Guest Posts, Miscarriage

Rediscovering Babar

June 12, 2016
miscarriage

By Michele Vaughn

I found the Babar book last week.

It was the book, written in the little bear’s native French, that I bought in a cute Parisian boutique in March 2009, just a few days after getting my first (and second, and third) positive pregnancy test.

And just a few days before I’d miscarry the baby Babar was meant for.

I bought the book before I knew any better than to be optimistic about pregnancy. Over that short week, as we strolled through the markets on Rue Cler and gazed at paintings in the Louvre, I thought ahead to due dates. I made mental lists of names and dreamed of cute baby books while saying no to glasses of Bordeaux and yes to pain au chocolat.

I bought Babar because I thought it would make a sweet story I could tell the child someday. That the child might not speak French wasn’t a concern; I thought they’d get a kick out of this foreign language book being all theirs, right from the beginning. They’d appreciate it in a way that no preschooler would care about the overpriced baby outfits we could have otherwise purchased. I thought a book would outlast a beret.

How naïve I was.

Paris was the city where I let my dreams soar. Reality crashed down in London, later that week. The blood came late at night, a few hours after we’d seen “Wicked.” At that moment, I didn’t think of it as a miscarriage. The pregnancy tests had said yes, but maybe they were wrong, or just not right enough. I hadn’t even gotten the chance to feel pregnant – aside from missing all that good French wine and soft, unpasteurized cheese.

The next morning I tried to walk through crowded Notting Hill. Having gotten engaged while watching the Hugh Grant-Julia Roberts movie, this was one of the places I most wanted to visit on our trip. But I could barely shuffle along with the hordes of other tourists, never mind enjoy the Portobello Road flea market or search for the house with the blue door made famous in the movie.  I know cramps – I’d had surgery for painful endometriosis a couple of years earlier – and these were no normal cramps. At times the pain nearly doubled me over, but I downed Advil and kept going. There was no reason not to, I thought; I wasn’t pregnant. I’d gotten my period, I told myself.

I kept up that façade until we walked through Kensington Gardens, when I felt a distinct pop in my abdomen. The pain that had wracked my belly was gone. Suddenly, I could walk briskly among the fountains and flowers.

But I didn’t want to. Because it was over. I knew, despite my doubts, that something very real had come to an end.

Being able to drink fine English ales alongside my husband in the pubs no longer seemed like a silver lining.

I brought Babar home and tucked him inside a closet. He stayed there through the second miscarriage a year later, and a third nine months after that. During the second pregnancy, I framed an ultrasound picture, which after that miscarriage took its place hidden in the closet next to Babar. I miscarried the third before I had any momentos to add to the collection.

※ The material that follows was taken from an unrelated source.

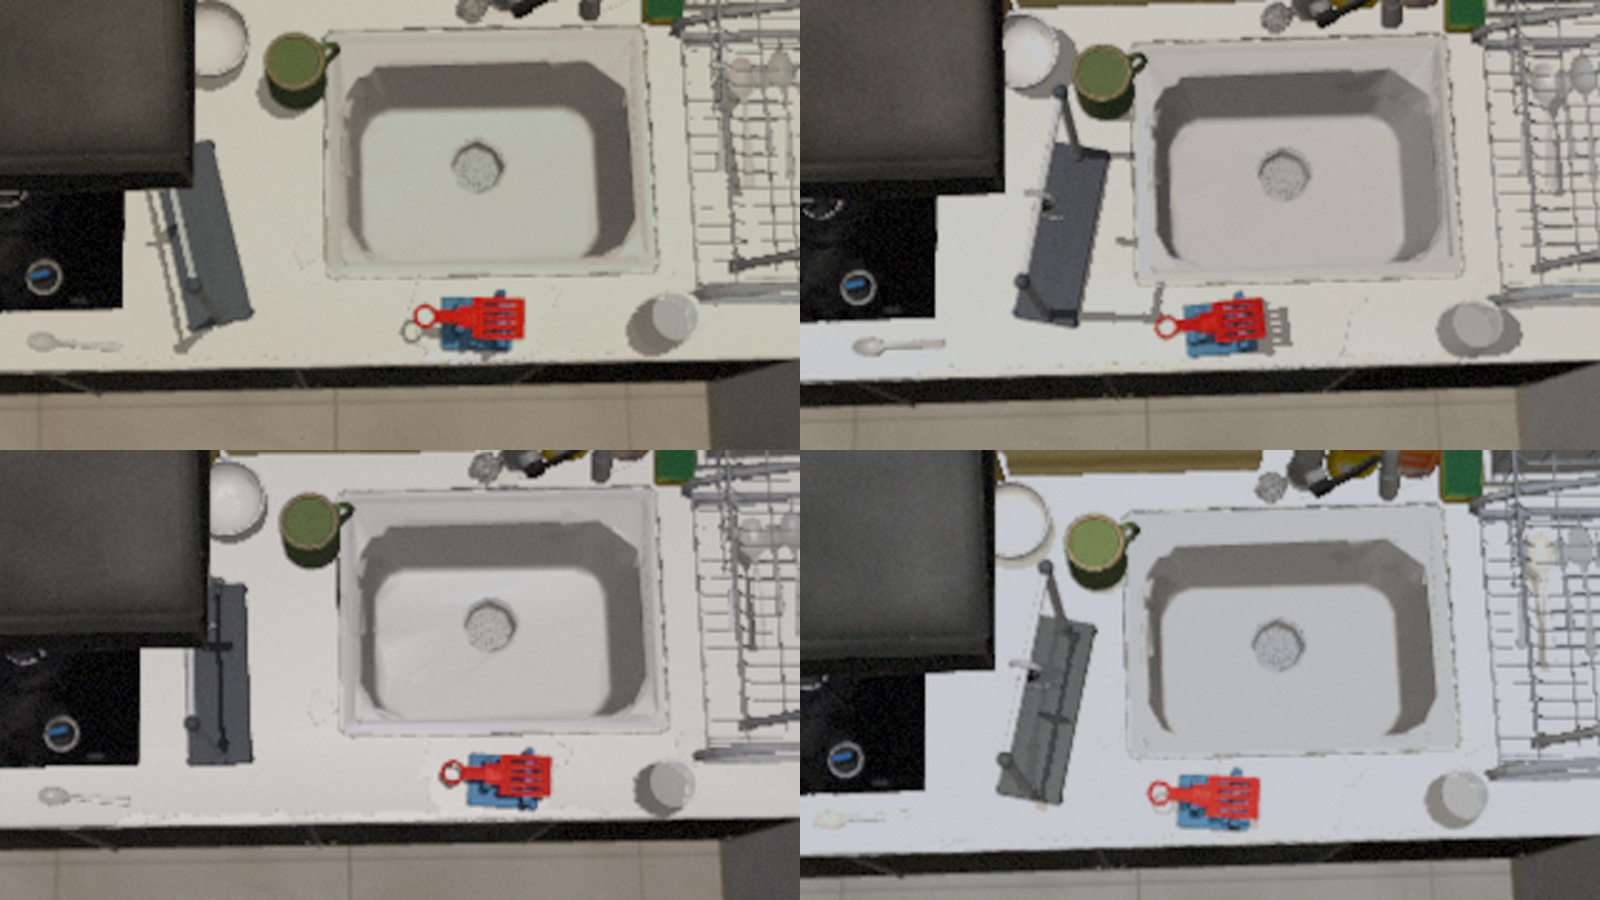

Shortly after our son Teddy — the baby who resulted from pregnancy #4 – was born, I opened the closet door. Where that closet had until then been a repository for sad memories, it was now a space for clothes and diapers and baby gear. I used the frame that had held the second ultrasound picture for a new one of Teddy sleeping in his hospital bassinet, and I dug Babar out and added the book to the bookshelf.

But not long after I dusted off Babar, I forgot about him, hidden from sight by Sandra Boynton, Richard Scarry, and Dr. Seuss, and crowded from my mind by the busyness of life with a baby.

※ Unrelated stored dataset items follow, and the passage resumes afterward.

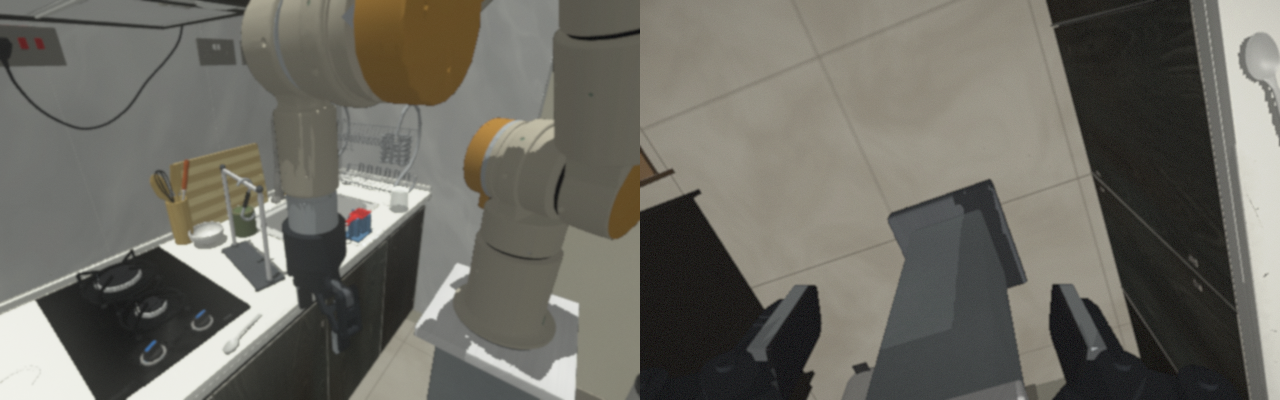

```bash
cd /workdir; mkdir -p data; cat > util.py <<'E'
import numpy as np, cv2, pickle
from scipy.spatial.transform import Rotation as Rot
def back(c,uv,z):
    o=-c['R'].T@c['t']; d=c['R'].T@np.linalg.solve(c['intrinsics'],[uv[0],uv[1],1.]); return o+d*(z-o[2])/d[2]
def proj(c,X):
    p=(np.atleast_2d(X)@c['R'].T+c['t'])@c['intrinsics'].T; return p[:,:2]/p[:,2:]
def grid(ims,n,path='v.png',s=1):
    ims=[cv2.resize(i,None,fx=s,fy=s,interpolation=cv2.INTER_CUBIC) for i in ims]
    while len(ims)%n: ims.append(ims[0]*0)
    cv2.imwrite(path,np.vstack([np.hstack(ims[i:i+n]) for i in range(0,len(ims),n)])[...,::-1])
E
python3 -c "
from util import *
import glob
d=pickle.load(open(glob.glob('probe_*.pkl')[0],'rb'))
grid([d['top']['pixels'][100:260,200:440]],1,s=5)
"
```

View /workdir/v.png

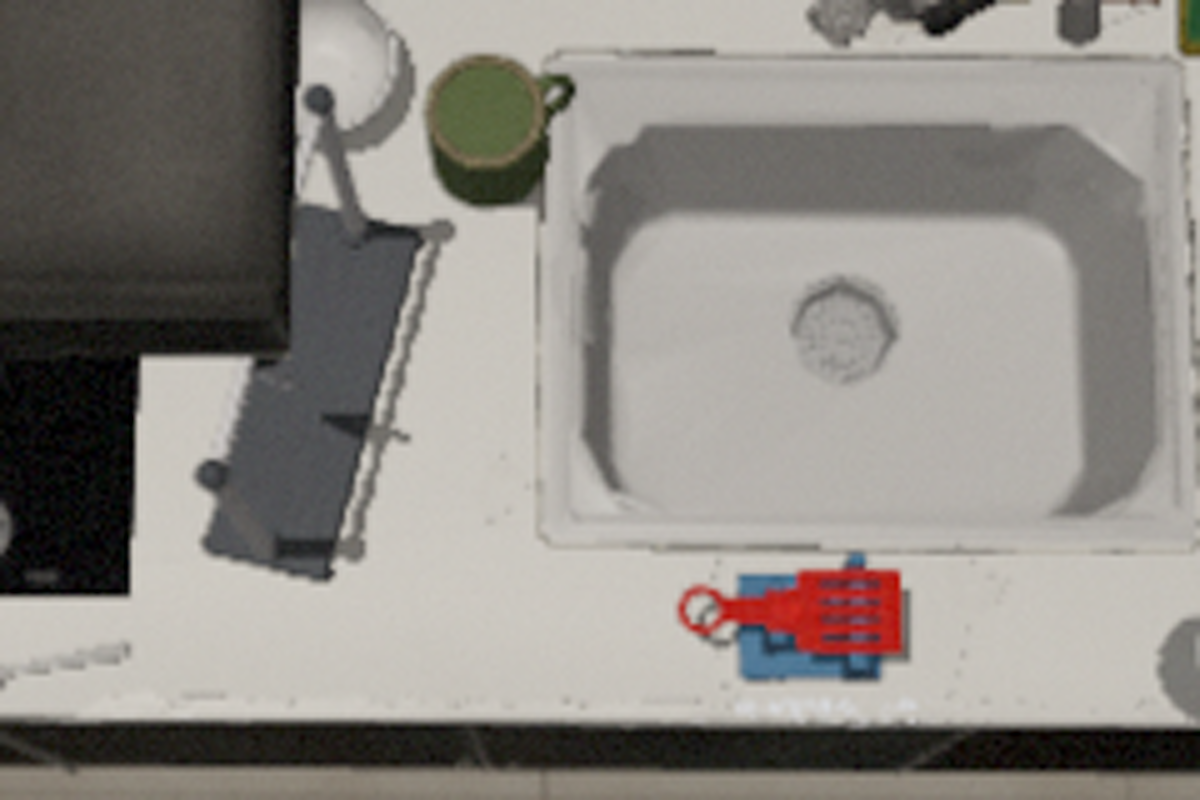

We’ve spent the last three years reciting “One Fish, Two Fish” and “The Going to Bed Book.” We’ve survived tantrums and potty training. We’ve learned ABCs. And we’ve welcomed Teddy’s little sister, Katie.

Through it all, I never opened Babar. I felt like the book belonged to another child – one who would have turned six last year. But as I picked old books from the shelf to donate last week, there was Babar, waiting to be read.

The Babar book has familiar company now, alongside other foreign language books we’ve collected as Teddy has started attending a French preschool. I’ve been excited to share my limited high school French vocabulary with him. But holding that book in my hand, I realized how much more I have to share with my children, about myself and how this version of our family came to be.

Someday, I’ll tell Teddy and Katie about the babies who might have been. But for now, I’ll just read Babar.

Michele Vaughn is a wife, mom of two, cancer survivor, and writer living in Washington, D.C. She blogs about life after cancer and infertility — along with random musings on life as a transplanted Bostonian, a devoted fan of the Red Sox, and an infrequent and slow runner — at A Storybook Life.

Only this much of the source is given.